Local Security & Formatting Checks - Christin-paige/BuiltInPublic GitHub Wiki

🧑‍💻 Local Security Checks 🛡️

This project uses Husky to automate security and formatting checks before commits and pushes.

✅ Pre-Commit Hook

  • Runs Gitleaks to scan for secrets before every commit.

🚀 Pre-Push Hook

  • Runs the following before each push:
    • Prettier to auto-format your code
    • 🧹 ESLint to enforce code quality and catch potential issues
    • 🕵️‍♀️ Gitleaks to scan for hardcoded secrets

🔧 Setup Instructions

1. Install Project Dependencies

Make sure your dependencies are up to date:

npm install

2. Install Husky (one-time per machine)

This sets up the Git hooks locally.

npm run prepare

3. Install ESLint Locally

If it's not already installed, run:

npm install eslint --save-dev

4. Install Gitleaks (locally)

Follow instructions based on your OS from the official docs:
➡️ https://github.com/gitleaks/gitleaks#installation \

Common options:

macOS (Homebrew)

brew install gitleaks

Ubuntu / Debian

curl -s https://api.github.com/repos/gitleaks/gitleaks/releases/latest | grep "browser_download_url.*linux_x64.tar.gz" | cut -d '"' -f 4 | xargs curl -L -o gitleaks.tar.gz && tar -xzf gitleaks.tar.gz gitleaks && chmod +x gitleaks && sudo mv gitleaks /usr/local/bin/

Windows

Download the latest release by running this command in Powershell:

scoop install gitleaks

🧪 Verify Installations

You can check that the tools are installed with:

gitleaks --version
npx prettier --version
npx eslint --version

✅ You’re All Set!

Now every time you commit or push, these tools will automatically run and help ensure code quality and security.

If anything fails:

  • You’ll see the errors in your terminal.
  • Secrets or style issues must be resolved before the push succeeds.

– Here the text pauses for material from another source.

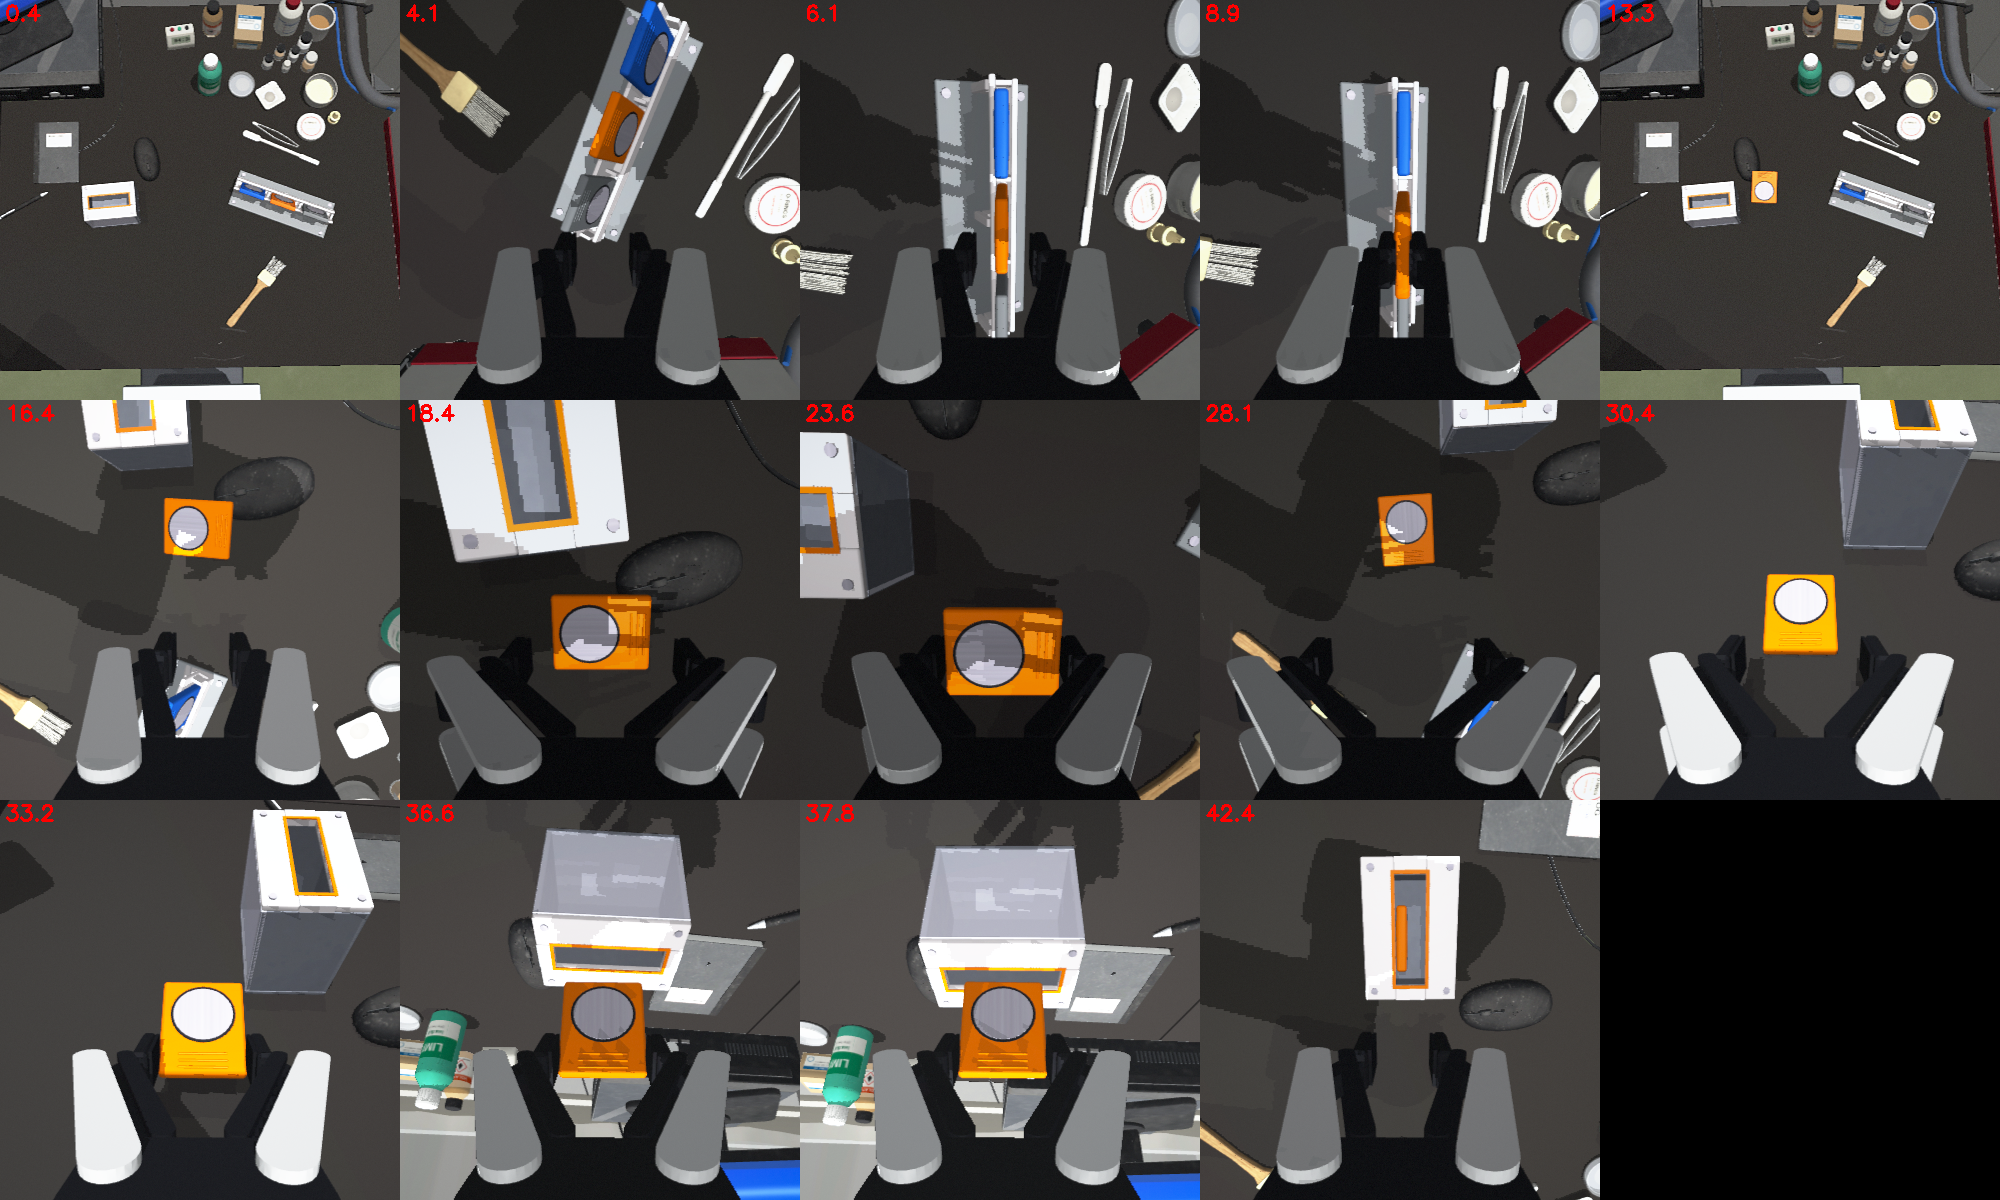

✨ Pro Tip: If you're switching machines or creating a new branch, repeat steps 1–4 to ensure Husky and dependencies are working correctly.


To run these checks locally without committing or pushing:

✅ Prettier – Code Formatter 🧼

npx prettier --config .prettierrc.yml --check .   # Check for formatting issues using the repo's config file
npx prettier --config .prettierrc.yml --write .    # Auto-format your files using the repo's config file

This keeps the codebase clean and consistent.


✅ ESLint – Code Linting 🧹

npx eslint .              # Identify code issues
npx eslint . --fix        # Fix fixable ones

Run this before pushing to make sure your code follows project linting rules.


✅ Semgrep – Static Analysis ⌨

  1. Install Python & pip (if you don’t already have them)
  • macOS (Homebrew)
    brew install python
    
  • Ubuntu / Debian
    sudo apt update && sudo apt install python3 python3-pip
    
  • Windows
    Download & install from python.org, and be sure to check “Add Python to PATH.”
  1. Verify pip

    pip --version
    # e.g. pip 23.x.x from /usr/local/lib/python3.x/site-packages/pip (python 3.x)
    
  2. Install Semgrep

    pip install semgrep
    
  3. Run the same scan we use in CI

     semgrep scan    --config p/default    --config p/owasp-top-ten    --config ./security/semgrep    --exclude supabase/seed.sql    --metrics=off    --error
    

✅ Gitleaks – Secret Scanning 🕵️

To avoid committing sensitive info like API keys or tokens:

  1. Install Gitleaks

  2. Run this in the project root:

    gitleaks detect --source . --redact --config .gitleaks.toml
    

This helps catch secrets before they hit GitHub.


🔒 Dependabot 🤖

Dependabot automatically scans for vulnerable dependencies and opens pull requests.

If you want to manually check for issues or outdated packages:

npm audit
npm outdated

🟡 CodeQL – Local Static Analysis (OPTIONAL)

Contributors only need to run CodeQL locally if you’re developing custom queries or debugging results. Here’s how:

  1. Install the CodeQL CLI

  2. Initialize a CodeQL database
    From the root of your repo, run:

    codeql database create codeql-db      --language=javascript      --command="npm install && npm run build"
    

codeql-db is the folder that will store the analysis database

The --command should be whatever builds your code (e.g. transpiles TS, bundles, etc.)

  1. Run the analysis Once the database is created, execute:

    codeql database analyze codeql-db      javascript-code-scanning.qls      --format=sarif-latest      --output=codeql-results.sarif
    javascript-code-scanning.qls is the built-in query pack for JS/TS
    

codeql-results.sarif is the output you can load into GitHub or VS Code

  1. View results
  • GitHub: upload the SARIF file in a PR or Actions run

  • VS Code: install the CodeQL extension and open codeql-results.sarif

Tip: If you only want to test a single query file, replace javascript-code-scanning.qls with the path to your .ql file.